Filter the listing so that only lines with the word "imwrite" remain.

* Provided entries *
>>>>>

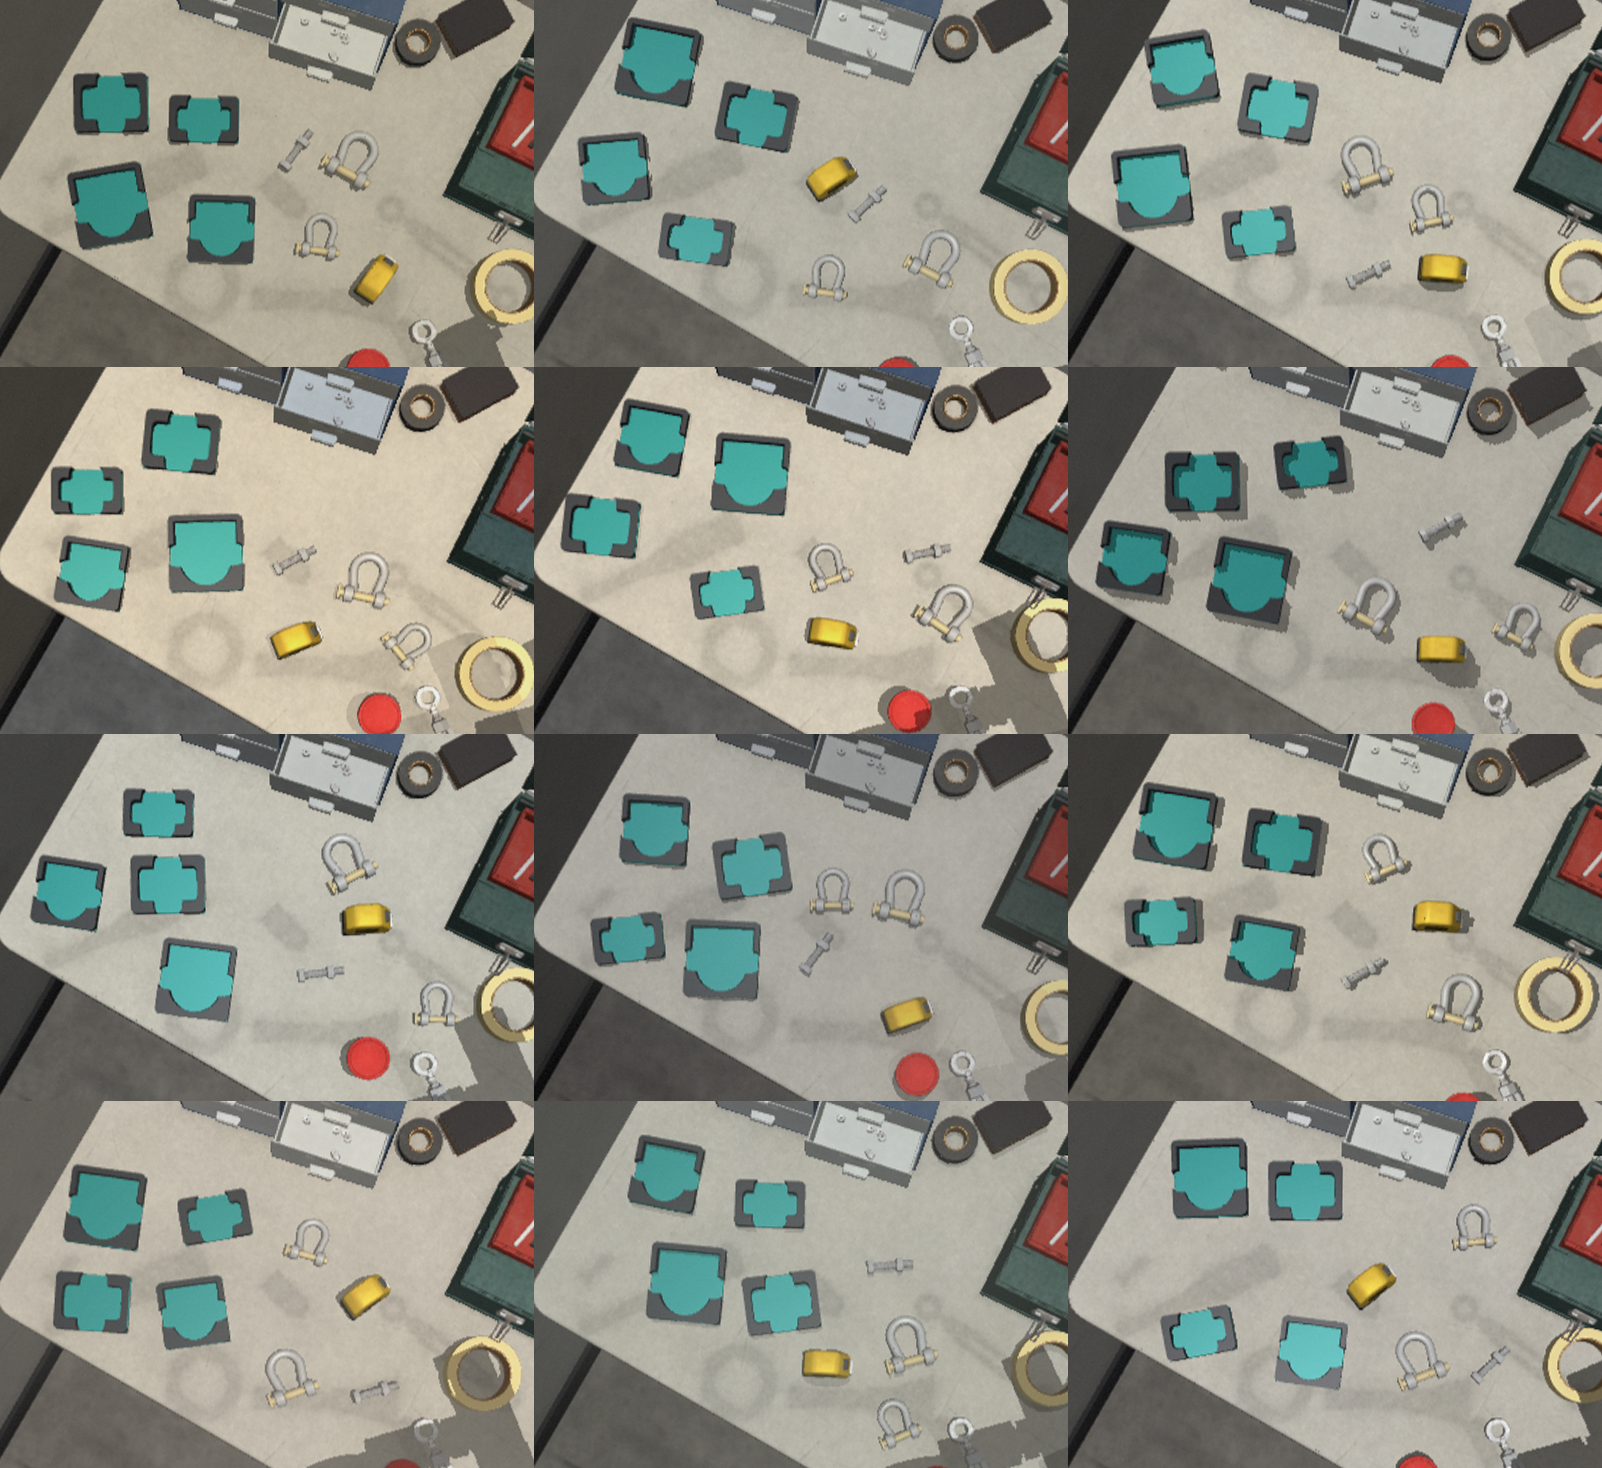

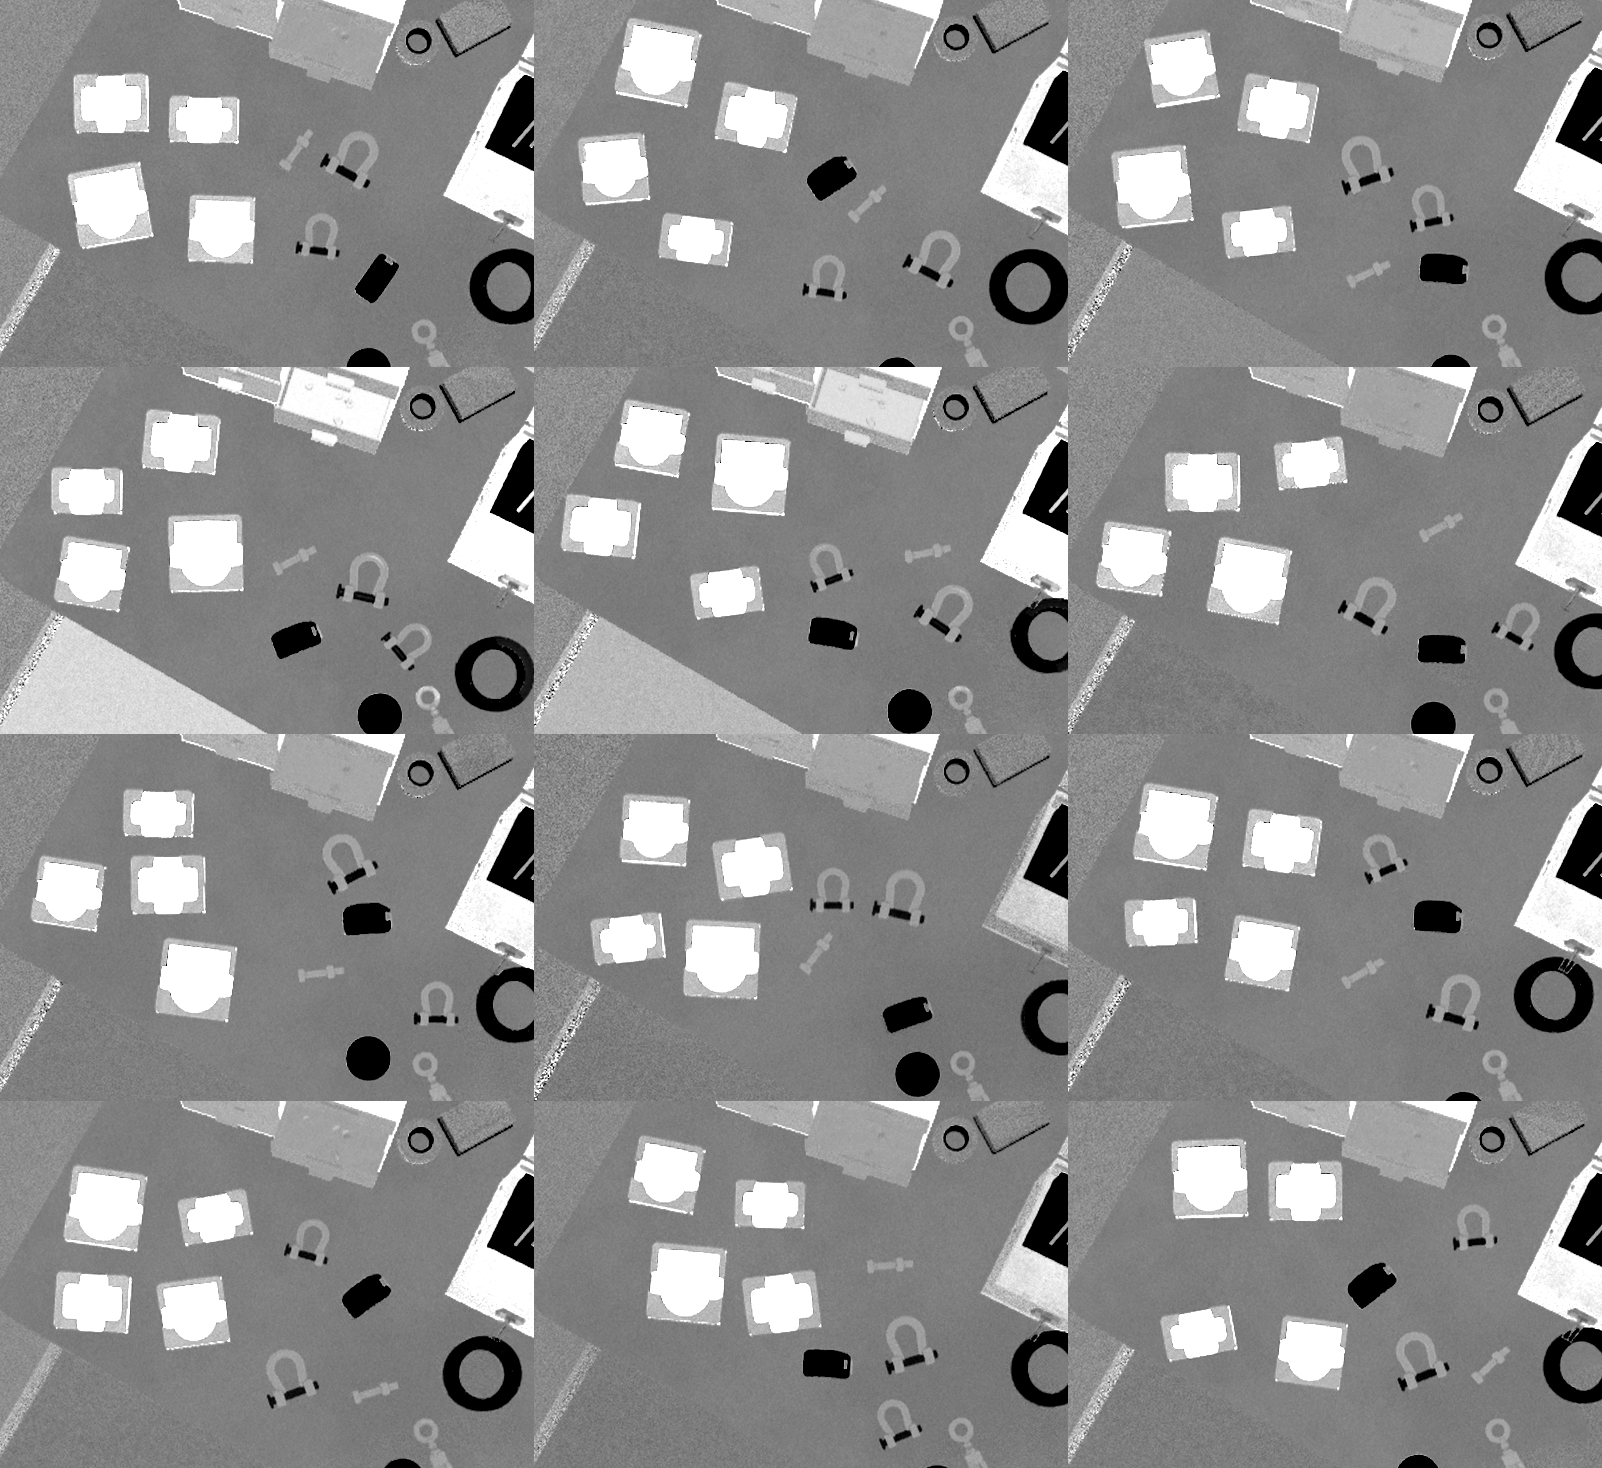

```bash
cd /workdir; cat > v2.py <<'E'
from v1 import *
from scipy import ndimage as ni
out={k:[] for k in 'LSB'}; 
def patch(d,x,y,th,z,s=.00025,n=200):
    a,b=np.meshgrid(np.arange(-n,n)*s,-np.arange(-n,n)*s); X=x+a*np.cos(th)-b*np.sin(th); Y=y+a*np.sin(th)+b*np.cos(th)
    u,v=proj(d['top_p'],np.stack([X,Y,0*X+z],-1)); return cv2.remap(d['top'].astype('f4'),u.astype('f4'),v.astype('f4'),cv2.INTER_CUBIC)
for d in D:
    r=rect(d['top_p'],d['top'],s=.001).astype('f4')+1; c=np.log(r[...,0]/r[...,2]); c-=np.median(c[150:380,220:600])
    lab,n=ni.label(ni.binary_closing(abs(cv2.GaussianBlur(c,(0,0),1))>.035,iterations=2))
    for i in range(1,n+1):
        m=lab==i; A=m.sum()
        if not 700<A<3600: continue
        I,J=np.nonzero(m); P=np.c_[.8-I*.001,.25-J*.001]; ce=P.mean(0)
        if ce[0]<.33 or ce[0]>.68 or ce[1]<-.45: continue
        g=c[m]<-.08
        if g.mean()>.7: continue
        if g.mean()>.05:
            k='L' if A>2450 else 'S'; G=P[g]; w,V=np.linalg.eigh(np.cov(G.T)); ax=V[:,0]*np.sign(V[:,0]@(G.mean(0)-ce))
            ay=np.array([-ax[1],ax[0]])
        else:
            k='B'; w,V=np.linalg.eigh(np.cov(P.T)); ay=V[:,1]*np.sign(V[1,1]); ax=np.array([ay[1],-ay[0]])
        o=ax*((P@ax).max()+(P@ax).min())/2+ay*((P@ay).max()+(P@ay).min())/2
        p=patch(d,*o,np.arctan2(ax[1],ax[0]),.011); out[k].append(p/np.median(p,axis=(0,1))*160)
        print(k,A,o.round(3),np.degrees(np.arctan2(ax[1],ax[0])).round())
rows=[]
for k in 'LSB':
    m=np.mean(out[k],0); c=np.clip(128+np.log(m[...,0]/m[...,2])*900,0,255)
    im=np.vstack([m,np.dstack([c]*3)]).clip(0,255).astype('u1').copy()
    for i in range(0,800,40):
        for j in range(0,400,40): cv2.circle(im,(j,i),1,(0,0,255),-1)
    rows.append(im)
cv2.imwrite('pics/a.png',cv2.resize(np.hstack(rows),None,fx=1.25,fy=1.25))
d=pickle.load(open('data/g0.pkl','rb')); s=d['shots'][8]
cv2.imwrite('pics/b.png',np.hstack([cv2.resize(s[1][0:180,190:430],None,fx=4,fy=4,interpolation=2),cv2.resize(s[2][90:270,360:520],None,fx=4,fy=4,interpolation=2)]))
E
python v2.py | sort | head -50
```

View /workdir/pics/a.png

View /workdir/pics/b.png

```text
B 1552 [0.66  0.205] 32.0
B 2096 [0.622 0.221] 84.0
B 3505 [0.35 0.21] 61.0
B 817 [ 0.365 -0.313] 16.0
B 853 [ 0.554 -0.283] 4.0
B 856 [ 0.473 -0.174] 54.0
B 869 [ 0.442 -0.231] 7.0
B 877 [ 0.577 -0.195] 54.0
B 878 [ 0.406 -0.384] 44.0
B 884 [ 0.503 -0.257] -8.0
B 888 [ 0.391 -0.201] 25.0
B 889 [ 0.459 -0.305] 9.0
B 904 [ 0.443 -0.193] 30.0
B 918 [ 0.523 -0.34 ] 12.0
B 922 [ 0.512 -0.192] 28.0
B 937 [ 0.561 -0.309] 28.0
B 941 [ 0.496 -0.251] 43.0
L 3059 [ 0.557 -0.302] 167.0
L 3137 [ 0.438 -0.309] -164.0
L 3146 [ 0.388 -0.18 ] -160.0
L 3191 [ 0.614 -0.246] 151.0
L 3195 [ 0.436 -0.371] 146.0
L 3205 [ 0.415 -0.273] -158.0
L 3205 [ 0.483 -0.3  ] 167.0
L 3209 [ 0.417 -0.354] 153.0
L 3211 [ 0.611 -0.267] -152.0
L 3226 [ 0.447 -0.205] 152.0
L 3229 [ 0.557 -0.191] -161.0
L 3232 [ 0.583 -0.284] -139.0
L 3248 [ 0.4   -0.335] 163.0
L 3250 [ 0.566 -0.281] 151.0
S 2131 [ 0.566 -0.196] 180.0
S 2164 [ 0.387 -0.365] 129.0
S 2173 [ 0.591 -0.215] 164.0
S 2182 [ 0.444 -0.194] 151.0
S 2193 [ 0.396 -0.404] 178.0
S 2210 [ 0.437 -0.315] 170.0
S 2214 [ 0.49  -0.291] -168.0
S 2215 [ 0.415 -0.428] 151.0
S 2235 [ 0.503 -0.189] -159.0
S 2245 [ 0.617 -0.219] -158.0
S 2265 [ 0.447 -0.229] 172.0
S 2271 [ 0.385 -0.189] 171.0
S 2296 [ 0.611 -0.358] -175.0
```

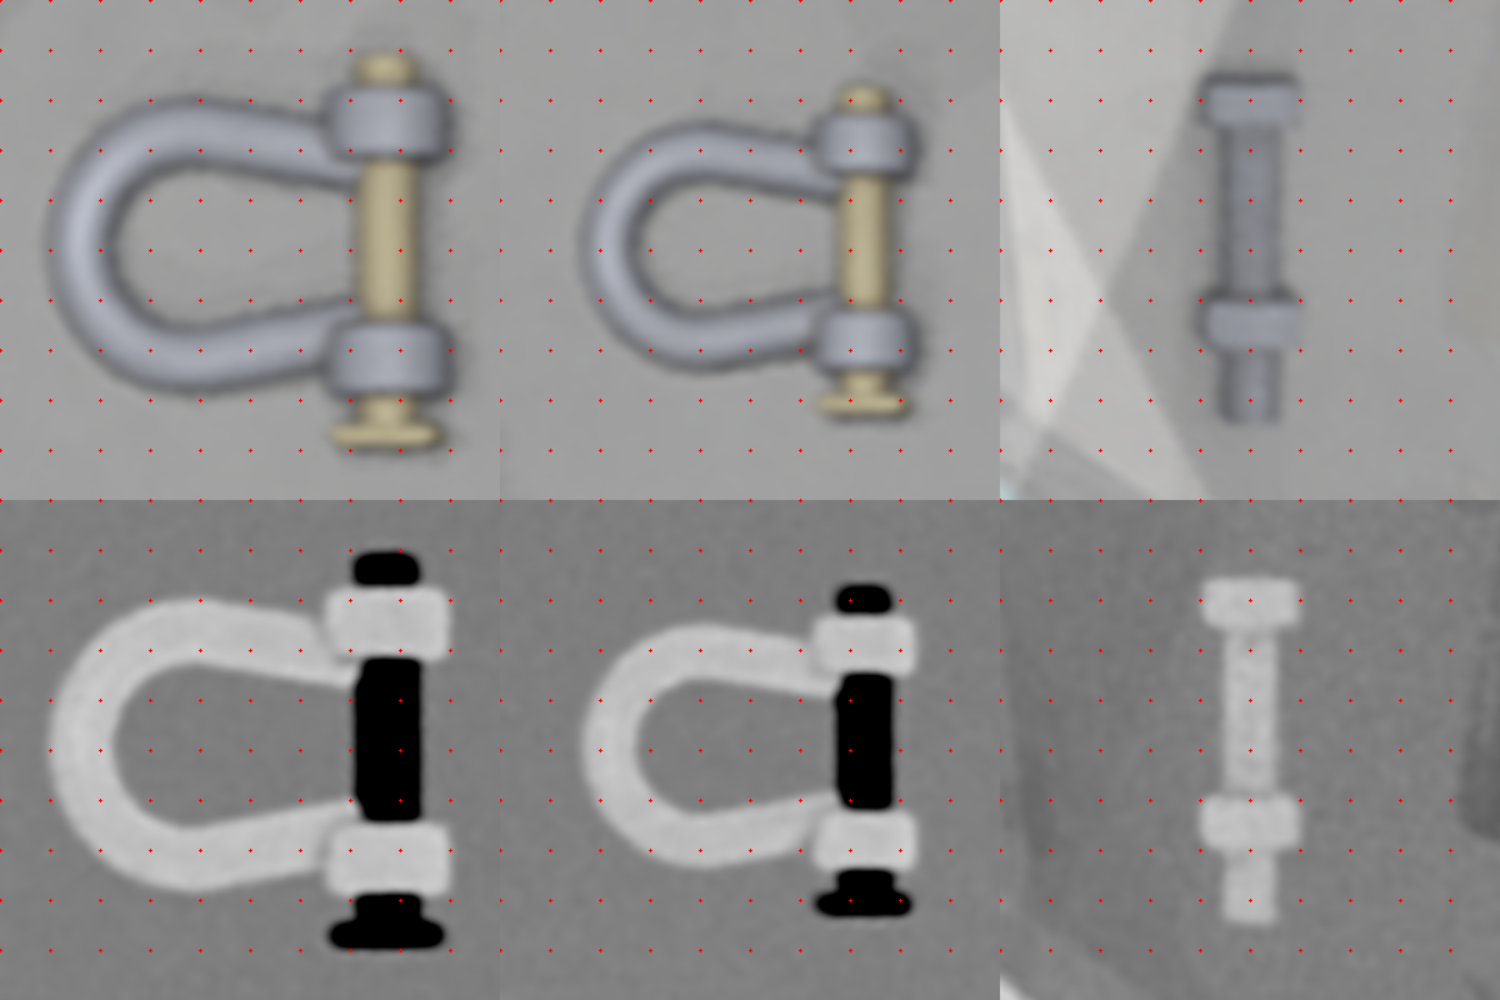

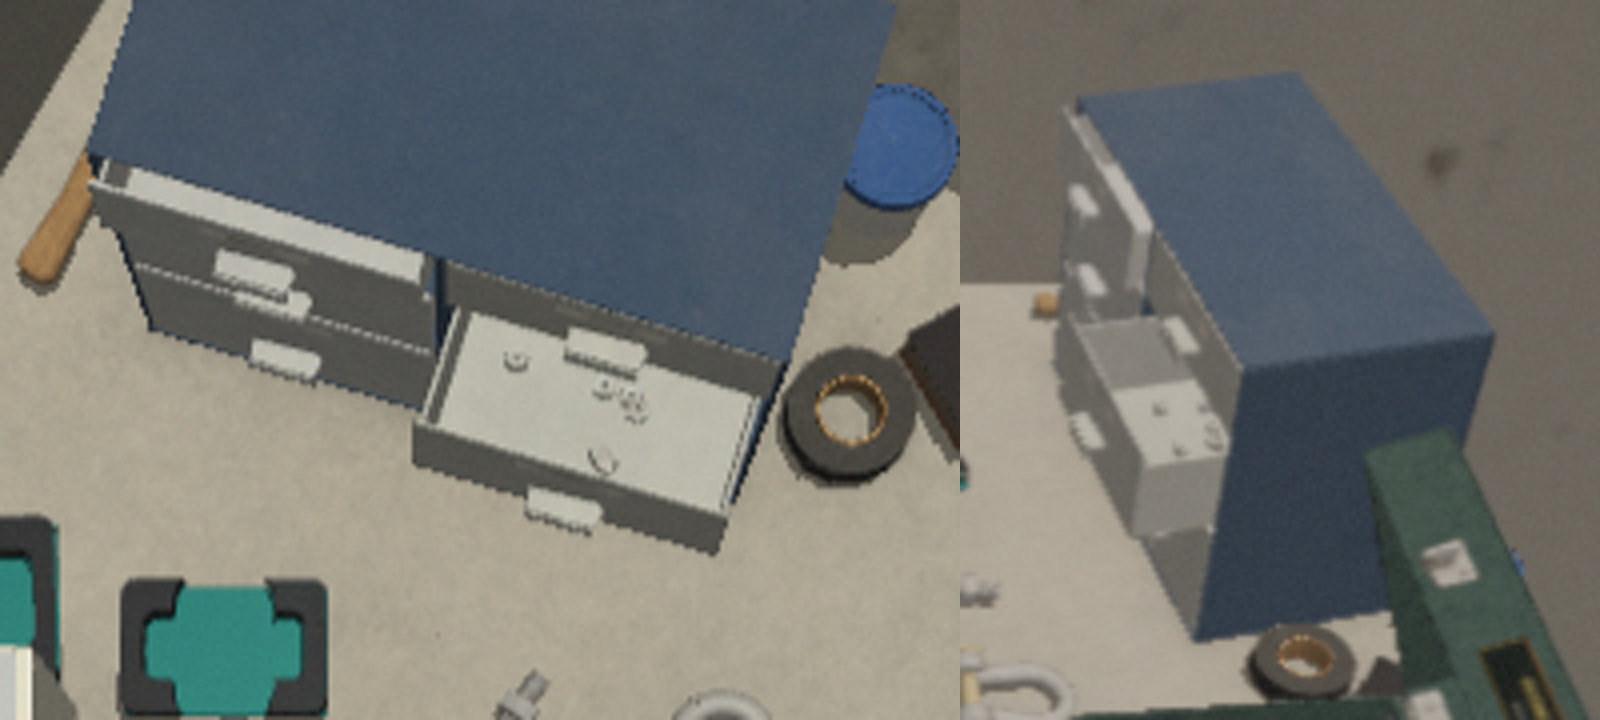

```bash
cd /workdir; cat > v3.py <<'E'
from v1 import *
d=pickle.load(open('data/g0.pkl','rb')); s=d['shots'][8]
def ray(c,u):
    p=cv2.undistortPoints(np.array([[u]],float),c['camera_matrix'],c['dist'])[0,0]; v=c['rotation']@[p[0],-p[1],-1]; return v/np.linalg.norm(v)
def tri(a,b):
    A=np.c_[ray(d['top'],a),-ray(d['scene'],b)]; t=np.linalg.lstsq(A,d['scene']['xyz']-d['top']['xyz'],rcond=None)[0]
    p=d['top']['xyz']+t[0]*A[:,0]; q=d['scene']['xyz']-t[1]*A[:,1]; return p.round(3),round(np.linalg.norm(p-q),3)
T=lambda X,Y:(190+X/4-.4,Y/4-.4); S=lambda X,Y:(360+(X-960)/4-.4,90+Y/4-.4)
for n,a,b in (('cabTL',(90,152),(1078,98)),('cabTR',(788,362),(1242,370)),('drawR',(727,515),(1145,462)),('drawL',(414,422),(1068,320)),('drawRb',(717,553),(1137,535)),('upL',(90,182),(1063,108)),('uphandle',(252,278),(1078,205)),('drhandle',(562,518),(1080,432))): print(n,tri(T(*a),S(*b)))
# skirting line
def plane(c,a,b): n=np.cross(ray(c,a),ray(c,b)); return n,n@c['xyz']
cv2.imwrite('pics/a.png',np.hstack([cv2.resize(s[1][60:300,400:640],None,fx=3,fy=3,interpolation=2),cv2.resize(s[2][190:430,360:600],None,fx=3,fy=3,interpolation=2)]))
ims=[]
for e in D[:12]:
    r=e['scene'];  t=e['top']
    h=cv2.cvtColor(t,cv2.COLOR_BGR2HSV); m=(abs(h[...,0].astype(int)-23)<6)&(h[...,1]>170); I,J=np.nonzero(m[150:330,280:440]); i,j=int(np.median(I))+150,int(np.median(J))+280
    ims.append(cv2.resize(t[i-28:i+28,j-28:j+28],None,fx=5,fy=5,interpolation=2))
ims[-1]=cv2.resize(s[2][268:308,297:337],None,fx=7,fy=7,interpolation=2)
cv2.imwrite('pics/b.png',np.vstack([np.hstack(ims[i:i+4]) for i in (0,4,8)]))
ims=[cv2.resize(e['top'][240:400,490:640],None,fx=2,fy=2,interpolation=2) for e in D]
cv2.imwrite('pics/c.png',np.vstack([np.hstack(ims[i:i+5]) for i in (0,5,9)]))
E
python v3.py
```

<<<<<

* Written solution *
cv2.imwrite('pics/a.png',cv2.resize(np.hstack(rows),None,fx=1.25,fy=1.25))
cv2.imwrite('pics/b.png',np.hstack([cv2.resize(s[1][0:180,190:430],None,fx=4,fy=4,interpolation=2),cv2.resize(s[2][90:270,360:520],None,fx=4,fy=4,interpolation=2)]))
cv2.imwrite('pics/a.png',np.hstack([cv2.resize(s[1][60:300,400:640],None,fx=3,fy=3,interpolation=2),cv2.resize(s[2][190:430,360:600],None,fx=3,fy=3,interpolation=2)]))
cv2.imwrite('pics/b.png',np.vstack([np.hstack(ims[i:i+4]) for i in (0,4,8)]))
cv2.imwrite('pics/c.png',np.vstack([np.hstack(ims[i:i+5]) for i in (0,5,9)]))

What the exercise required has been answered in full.